You can see (subscribers only) the data and play with interactive charts and maps here and the overall site for the data is www.euromoneycountryrisk.com.

Thursday, August 2, 2012

2/8/2012: Latest Euromoney Country Risk Survey results

Recent Country Risk survey by Euromoney shows some interesting trends relating to the Russian economy. Here are the headlines:

"The five economies of the Brics have seen an aggregate ECR score loss of 6.4 points this year, lowering the average score by 3.1 points to 56.8. South Africa (-2 points), Brazil (-1.9) and India (-1.6) have endured the worst declines in sentiment, resulting from concerns about export market conditions, amid waning demand for commodities and increased domestic security risks. However, all five have seen large declines in their economic assessment scores, as contributors have reassessed their expectations for global growth and have acknowledged the slowdown in China’s breakneck pace of expansion."

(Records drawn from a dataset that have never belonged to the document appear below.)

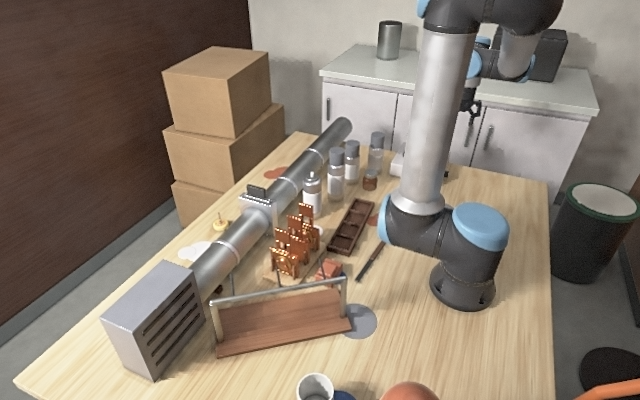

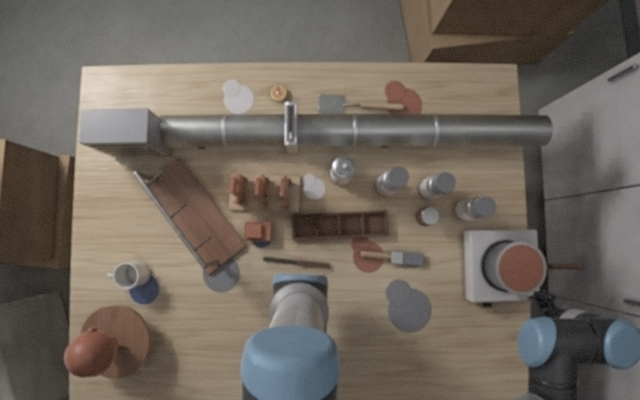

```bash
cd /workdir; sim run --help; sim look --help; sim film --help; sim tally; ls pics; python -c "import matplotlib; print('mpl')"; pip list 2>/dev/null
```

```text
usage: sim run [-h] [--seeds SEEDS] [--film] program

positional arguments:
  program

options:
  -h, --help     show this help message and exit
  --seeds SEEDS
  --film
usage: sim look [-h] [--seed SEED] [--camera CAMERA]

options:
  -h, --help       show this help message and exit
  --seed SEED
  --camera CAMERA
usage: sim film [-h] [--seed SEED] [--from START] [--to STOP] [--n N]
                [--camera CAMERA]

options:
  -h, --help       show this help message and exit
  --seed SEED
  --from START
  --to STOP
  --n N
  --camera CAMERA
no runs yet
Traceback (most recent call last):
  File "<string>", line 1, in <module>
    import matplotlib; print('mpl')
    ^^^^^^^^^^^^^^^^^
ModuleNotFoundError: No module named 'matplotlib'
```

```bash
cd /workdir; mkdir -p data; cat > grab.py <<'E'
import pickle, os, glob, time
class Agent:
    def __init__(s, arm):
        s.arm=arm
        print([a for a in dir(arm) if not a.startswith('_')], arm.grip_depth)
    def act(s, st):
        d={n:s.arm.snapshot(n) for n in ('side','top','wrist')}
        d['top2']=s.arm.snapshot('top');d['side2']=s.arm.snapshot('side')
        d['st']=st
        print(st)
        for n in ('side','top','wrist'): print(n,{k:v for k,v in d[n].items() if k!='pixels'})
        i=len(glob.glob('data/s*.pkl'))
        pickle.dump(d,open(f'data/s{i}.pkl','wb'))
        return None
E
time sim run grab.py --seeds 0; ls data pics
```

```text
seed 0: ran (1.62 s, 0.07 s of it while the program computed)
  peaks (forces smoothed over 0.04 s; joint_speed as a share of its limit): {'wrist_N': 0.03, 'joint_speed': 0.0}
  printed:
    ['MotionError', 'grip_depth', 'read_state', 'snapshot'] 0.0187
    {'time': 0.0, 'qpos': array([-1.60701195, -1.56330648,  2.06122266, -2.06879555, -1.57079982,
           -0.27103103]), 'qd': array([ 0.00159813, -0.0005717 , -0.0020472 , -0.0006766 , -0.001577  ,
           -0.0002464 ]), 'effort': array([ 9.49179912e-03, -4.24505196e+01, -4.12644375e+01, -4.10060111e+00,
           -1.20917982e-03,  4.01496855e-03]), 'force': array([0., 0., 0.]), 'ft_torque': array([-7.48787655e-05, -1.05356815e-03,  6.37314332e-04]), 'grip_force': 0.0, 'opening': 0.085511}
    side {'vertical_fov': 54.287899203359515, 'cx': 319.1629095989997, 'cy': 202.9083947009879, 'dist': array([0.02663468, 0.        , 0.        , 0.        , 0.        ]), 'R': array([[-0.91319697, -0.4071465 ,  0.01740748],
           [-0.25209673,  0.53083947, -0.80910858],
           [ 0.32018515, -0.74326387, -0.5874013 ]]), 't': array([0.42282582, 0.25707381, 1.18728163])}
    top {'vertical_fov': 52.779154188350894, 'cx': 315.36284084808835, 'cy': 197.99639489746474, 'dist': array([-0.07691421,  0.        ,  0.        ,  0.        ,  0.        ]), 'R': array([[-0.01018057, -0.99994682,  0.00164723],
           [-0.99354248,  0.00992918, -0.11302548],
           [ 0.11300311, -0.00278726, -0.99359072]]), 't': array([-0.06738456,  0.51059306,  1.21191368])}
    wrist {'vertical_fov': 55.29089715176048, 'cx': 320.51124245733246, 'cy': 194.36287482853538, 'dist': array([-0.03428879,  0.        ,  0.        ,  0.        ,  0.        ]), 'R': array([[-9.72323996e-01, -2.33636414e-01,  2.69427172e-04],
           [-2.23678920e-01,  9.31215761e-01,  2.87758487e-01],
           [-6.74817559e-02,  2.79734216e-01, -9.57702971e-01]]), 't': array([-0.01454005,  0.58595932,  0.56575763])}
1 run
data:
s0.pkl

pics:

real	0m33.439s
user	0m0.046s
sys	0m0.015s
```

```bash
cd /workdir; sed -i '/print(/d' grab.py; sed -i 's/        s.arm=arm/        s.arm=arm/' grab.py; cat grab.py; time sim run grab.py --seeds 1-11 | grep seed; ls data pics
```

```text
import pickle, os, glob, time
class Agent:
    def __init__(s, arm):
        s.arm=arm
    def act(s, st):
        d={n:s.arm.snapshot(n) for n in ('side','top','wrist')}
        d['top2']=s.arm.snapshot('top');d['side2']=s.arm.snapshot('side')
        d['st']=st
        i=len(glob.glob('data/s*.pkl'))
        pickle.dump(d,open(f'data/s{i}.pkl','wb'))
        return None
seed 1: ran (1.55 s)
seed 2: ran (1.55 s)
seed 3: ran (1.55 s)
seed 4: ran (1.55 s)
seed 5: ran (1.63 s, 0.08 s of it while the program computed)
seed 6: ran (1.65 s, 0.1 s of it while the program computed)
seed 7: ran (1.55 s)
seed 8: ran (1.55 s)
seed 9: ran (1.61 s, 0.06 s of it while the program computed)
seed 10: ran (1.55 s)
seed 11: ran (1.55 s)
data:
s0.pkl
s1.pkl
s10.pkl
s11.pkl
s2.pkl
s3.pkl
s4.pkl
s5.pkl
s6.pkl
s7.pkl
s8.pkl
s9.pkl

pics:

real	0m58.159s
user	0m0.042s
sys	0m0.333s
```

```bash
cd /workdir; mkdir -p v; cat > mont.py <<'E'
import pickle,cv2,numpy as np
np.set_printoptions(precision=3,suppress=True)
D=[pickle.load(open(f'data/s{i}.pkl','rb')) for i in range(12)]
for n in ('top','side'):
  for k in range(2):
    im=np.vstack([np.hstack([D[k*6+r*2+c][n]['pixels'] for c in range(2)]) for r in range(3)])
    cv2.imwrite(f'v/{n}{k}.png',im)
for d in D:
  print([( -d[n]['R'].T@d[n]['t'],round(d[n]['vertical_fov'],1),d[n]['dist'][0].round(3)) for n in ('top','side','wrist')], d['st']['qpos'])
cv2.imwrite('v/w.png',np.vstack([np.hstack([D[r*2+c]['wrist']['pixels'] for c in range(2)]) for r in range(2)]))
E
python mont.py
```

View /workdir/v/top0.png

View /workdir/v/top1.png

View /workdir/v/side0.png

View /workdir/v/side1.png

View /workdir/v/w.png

Moreover: "Four of the five Brics (Russia the exception) have also endured lower political risk scores – led by India (down 0.9 points) and China (-0.8)."

Summary of scores changes:


Specifically on Russia:
"ECR economists still regard Russia as the weakest of the Brics, ranking 60 in the world, despite the three main ratings agencies placing India below Russia. India might have a lower economic assessment than Russia, but its political and structural risk assessments are more favourable, according to ECR contributors, with particularly large gulfs in the scores for government non-payments/non-repatriation, information access/transparency, institutional risk, the regulatory and policy environment, and demographics – factors seemingly not being reflected in the various credit ratings. This might be due to the comparative security provided by Russia’s status as one of the world’s largest energy producers."

Despite this, current survey shows little deterioration in Russia's risk score with June 2012 risk assessment on par with China:


See more on the survey results here.

Disclosure: I will be joining Euromoney survey panel starting with the next survey.